By Ila Ananya
I have a friend who once decided to run away from home when she was 11. She left on her cycle, and didn’t take clothes with her and took sandwiches instead. Then she sat in a park, from where she could see if her parents were looking for her. They didn’t come searching, and at night, she went back home for dinner.
I’ve always wanted stories like that to tell, but I was a boring, nervous child. I’m still boring, nervous and unadventurous, so I intently watch movies in which women run away — for too long I’ve very badly wanted to be the crazy, uncaring, independent woman with wild hair and loud laughter. And so I went to watch Happy Bhag Jayegi with this friend who once ran away from home.
Together, we watched Happy (Diana Penty) run from her impending marriage — I love watching women run away from marriage — to Bagga (Jimmy Shergill) by jumping out of her window into a fruit truck.
The truck ends up in Lahore, in the house of Pakistani diplomat Javed Ahmed (Javed Sheikh) and his son Bilal (Abhay Deol), who spend the rest of the movie trying to unite Happy with Guddu, the man she loves. Happy is loudmouthed, talkative, and always certain of what she wants, even if she is sometimes unsure of how to get it.
I’ve noticed more women like her in Bollywood of late. I’ll never forget Jab We Met, and those two months in 2007 when I lived for two months with Geet’s incessant chatter in my head, and her very earnest, sweeping, I-will-live-my-life-my-way-and-if-anything-goes-wrong-I-can-only-blame-myself attitude.
I was 12 then, and I secretly wanted to be her. Not for the men (I very happily ignored the fact that she was running to a man), but just for the way she jumped off her balcony with her hair tied up, wearing running shoes and carrying a backpack (why, oh why couldn’t they show me what was in her backpack).
These are the best scenes: so full of tension because of course someone from the family is going to see her and attempt to chase her. In Happy Bhag Jayegi, the whole movie involves a chase in which her relatives and Bagga try to bring Happy back to Amritsar and make her marry him. The thrill lies in watching them escape these families they are running from in the first place.
This is not to say that these movies can’t be irritating sometimes. In Happy Bhag Jayegi, Happy isn’t even in half the movie, even though it’s her life they’re all running around to fix (Happy seems more than capable of fixing things herself). And like in many movies, all these incredibly unadventurous and boring men also suddenly seem to see the light when they meet these women.
We saw this in Jab We Met, where Aditya has his life changed by Geet, and we see this in Happy Bhag Jayegi with Bilal, who always wanted to be a cricketer, but meekly follows everything his father says instead. In both these movies, the women push these boring men to do everything that they have always wanted, and then completely frustratingly, the men become the centre of the story instead (Manic Pixie Dream Girlification: complete).
I love these women, maybe more because I’m nothing like them.
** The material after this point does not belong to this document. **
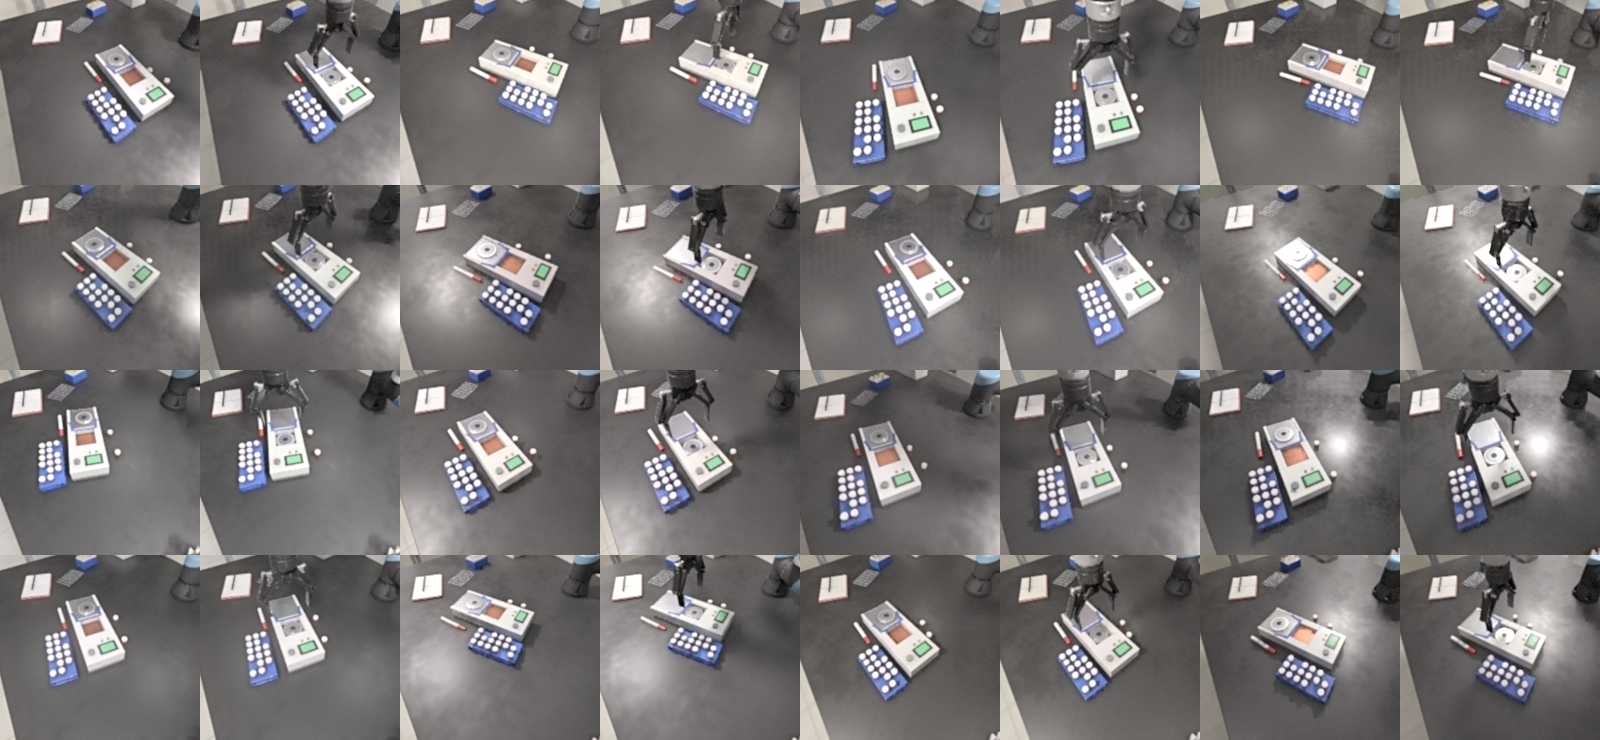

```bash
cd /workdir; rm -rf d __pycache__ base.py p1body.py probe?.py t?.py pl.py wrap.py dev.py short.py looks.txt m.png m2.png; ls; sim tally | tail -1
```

I also love how, even though they are sure of what they want, or in some cases, not so sure, but are making decisions for themselves anyway.
A friend of mine loves how Meeta from Hasee Toh Phasee steals money from home, runs away abroad to do her PhD, and then comes back to steal more money. Sometimes it’s also a decision they haven’t thought through — like Happy (Diana Penty) in Happy Bhag Jayegi, when she runs away from Bilal’s (Abhay Deol) house in Lahore and tells a Pakistani auto driver to ‘adjust’ with her paying him in Indian currency — but that is because they are all so good at jugaad. There is also something about these women saying everything that they want to, like Tanu does in Tanu Weds Manu, when she tells Manu she doesn’t mind living with anybody her parents disapprove of.
Other times it’s just watching women discover new things, and seeing them in situations that they are unfamiliar with — I can’t even begin to talk about how much I love Queen for everything, like Rani (Kangana Ranaut) and Vijaylakshmi (Lisa Haydon) burping, and Rani’s shock at having to share a hostel room with men in Amsterdam.
It’s particularly annoying that most films that create these colourful, crazy women neatly slip them back into boring old roles by making men their saviours or turning them demure at the end. Queen and Tanu Weds Manu are the only ones I’ve seen that don’t do this. But I watch these movies anyway, like I watch Happy, for those moments of escape, where women are being their loud, demanding selves.